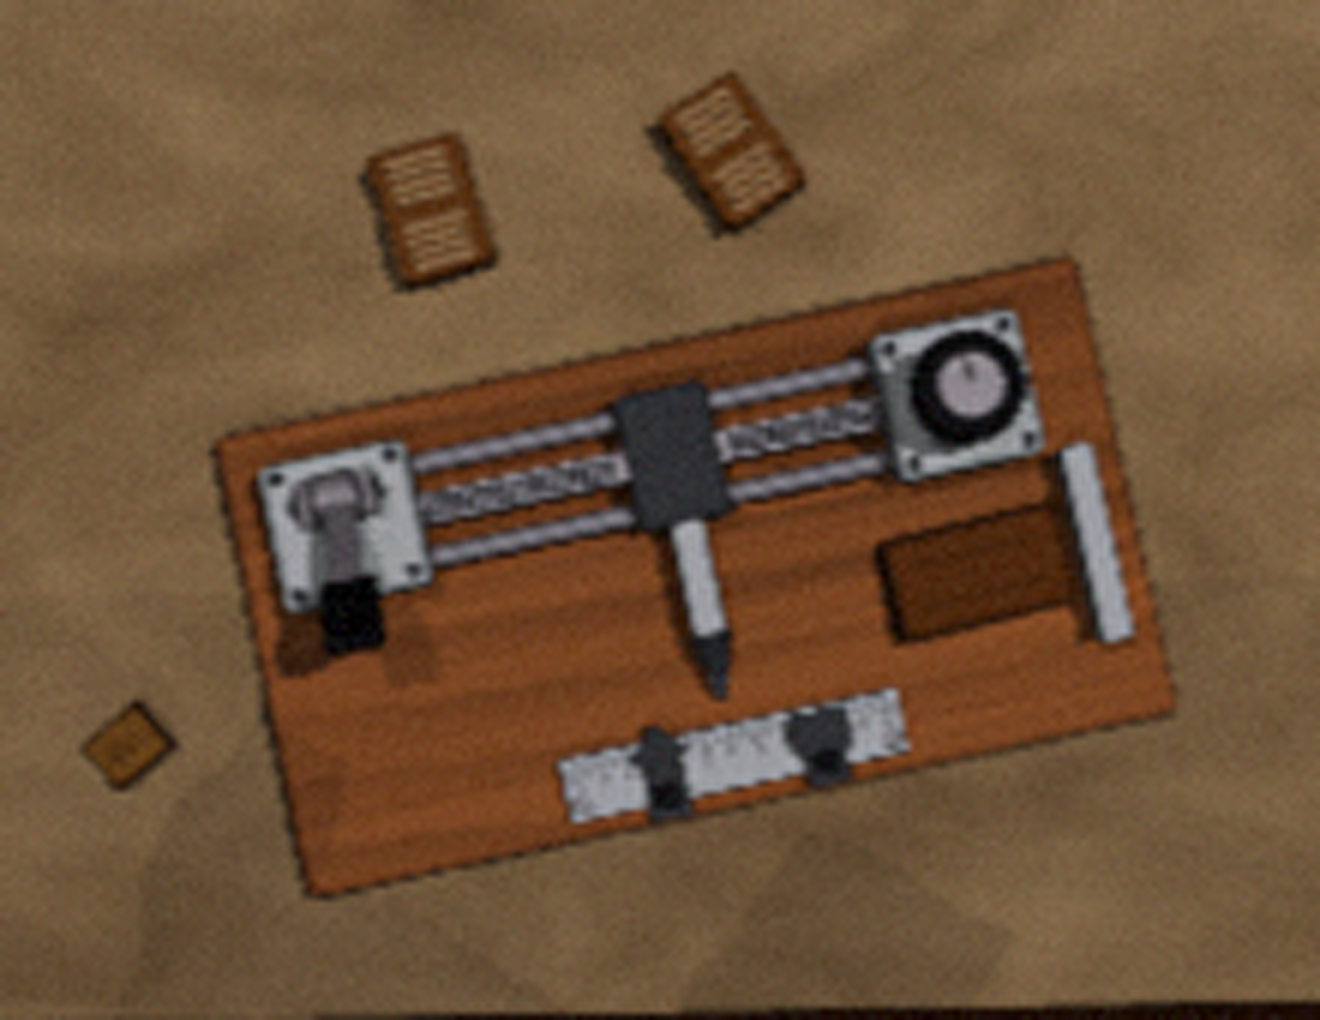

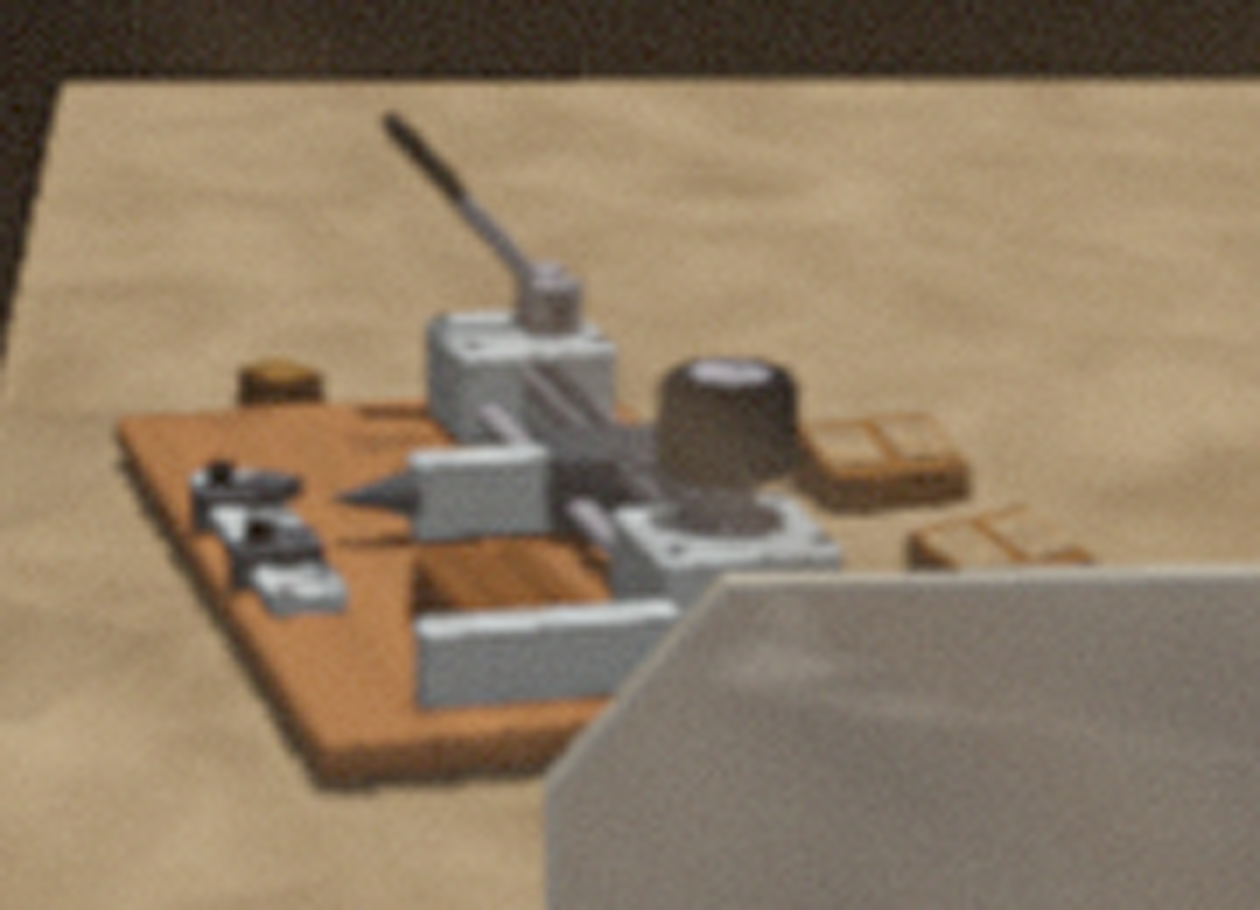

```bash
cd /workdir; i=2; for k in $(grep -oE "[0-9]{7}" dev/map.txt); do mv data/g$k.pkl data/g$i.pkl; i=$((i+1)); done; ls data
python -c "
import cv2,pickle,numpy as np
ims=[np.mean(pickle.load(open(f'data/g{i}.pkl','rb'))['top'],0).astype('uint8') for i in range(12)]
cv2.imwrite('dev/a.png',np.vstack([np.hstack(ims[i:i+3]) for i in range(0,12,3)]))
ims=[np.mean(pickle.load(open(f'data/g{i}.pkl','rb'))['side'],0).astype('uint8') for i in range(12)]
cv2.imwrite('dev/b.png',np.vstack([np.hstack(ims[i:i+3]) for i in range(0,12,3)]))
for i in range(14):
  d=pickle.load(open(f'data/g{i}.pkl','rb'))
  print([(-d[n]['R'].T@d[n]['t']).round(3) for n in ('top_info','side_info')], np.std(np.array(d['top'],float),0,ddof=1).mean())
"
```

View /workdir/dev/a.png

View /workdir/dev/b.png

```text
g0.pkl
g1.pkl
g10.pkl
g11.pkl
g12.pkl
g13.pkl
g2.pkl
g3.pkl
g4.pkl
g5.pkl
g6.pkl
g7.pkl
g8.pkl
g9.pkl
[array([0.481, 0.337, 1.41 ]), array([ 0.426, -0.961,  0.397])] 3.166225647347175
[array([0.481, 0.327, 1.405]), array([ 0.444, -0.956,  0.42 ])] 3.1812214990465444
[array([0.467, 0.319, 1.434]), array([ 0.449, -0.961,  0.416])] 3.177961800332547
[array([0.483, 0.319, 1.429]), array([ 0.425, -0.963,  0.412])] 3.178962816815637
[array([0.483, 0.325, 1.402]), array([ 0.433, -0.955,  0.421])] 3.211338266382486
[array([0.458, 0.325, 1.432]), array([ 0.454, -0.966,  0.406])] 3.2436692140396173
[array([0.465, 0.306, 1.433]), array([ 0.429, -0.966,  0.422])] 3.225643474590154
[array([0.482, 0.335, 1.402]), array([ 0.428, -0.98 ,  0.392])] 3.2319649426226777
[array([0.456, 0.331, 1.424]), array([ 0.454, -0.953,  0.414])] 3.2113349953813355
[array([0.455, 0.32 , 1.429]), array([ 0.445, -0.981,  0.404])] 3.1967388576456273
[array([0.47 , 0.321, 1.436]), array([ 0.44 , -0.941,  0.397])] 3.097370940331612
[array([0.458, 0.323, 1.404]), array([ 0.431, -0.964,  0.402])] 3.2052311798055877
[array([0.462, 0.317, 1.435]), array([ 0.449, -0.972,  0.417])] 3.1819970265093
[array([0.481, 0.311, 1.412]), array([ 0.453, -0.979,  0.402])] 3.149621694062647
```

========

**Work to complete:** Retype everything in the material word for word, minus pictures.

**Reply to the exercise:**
```bash
cd /workdir; i=2; for k in $(grep -oE "[0-9]{7}" dev/map.txt); do mv data/g$k.pkl data/g$i.pkl; i=$((i+1)); done; ls data
python -c "
import cv2,pickle,numpy as np
ims=[np.mean(pickle.load(open(f'data/g{i}.pkl','rb'))['top'],0).astype('uint8') for i in range(12)]
cv2.imwrite('dev/a.png',np.vstack([np.hstack(ims[i:i+3]) for i in range(0,12,3)]))
ims=[np.mean(pickle.load(open(f'data/g{i}.pkl','rb'))['side'],0).astype('uint8') for i in range(12)]
cv2.imwrite('dev/b.png',np.vstack([np.hstack(ims[i:i+3]) for i in range(0,12,3)]))
for i in range(14):
  d=pickle.load(open(f'data/g{i}.pkl','rb'))
  print([(-d[n]['R'].T@d[n]['t']).round(3) for n in ('top_info','side_info')], np.std(np.array(d['top'],float),0,ddof=1).mean())
"
```

View /workdir/dev/a.png

View /workdir/dev/b.png

```text
g0.pkl
g1.pkl
g10.pkl
g11.pkl
g12.pkl
g13.pkl
g2.pkl
g3.pkl
g4.pkl
g5.pkl
g6.pkl
g7.pkl
g8.pkl
g9.pkl
[array([0.481, 0.337, 1.41 ]), array([ 0.426, -0.961,  0.397])] 3.166225647347175
[array([0.481, 0.327, 1.405]), array([ 0.444, -0.956,  0.42 ])] 3.1812214990465444
[array([0.467, 0.319, 1.434]), array([ 0.449, -0.961,  0.416])] 3.177961800332547
[array([0.483, 0.319, 1.429]), array([ 0.425, -0.963,  0.412])] 3.178962816815637
[array([0.483, 0.325, 1.402]), array([ 0.433, -0.955,  0.421])] 3.211338266382486
[array([0.458, 0.325, 1.432]), array([ 0.454, -0.966,  0.406])] 3.2436692140396173
[array([0.465, 0.306, 1.433]), array([ 0.429, -0.966,  0.422])] 3.225643474590154
[array([0.482, 0.335, 1.402]), array([ 0.428, -0.98 ,  0.392])] 3.2319649426226777
[array([0.456, 0.331, 1.424]), array([ 0.454, -0.953,  0.414])] 3.2113349953813355
[array([0.455, 0.32 , 1.429]), array([ 0.445, -0.981,  0.404])] 3.1967388576456273
[array([0.47 , 0.321, 1.436]), array([ 0.44 , -0.941,  0.397])] 3.097370940331612
[array([0.458, 0.323, 1.404]), array([ 0.431, -0.964,  0.402])] 3.2052311798055877
[array([0.462, 0.317, 1.435]), array([ 0.449, -0.972,  0.417])] 3.1819970265093
[array([0.481, 0.311, 1.412]), array([ 0.453, -0.979,  0.402])] 3.149621694062647
```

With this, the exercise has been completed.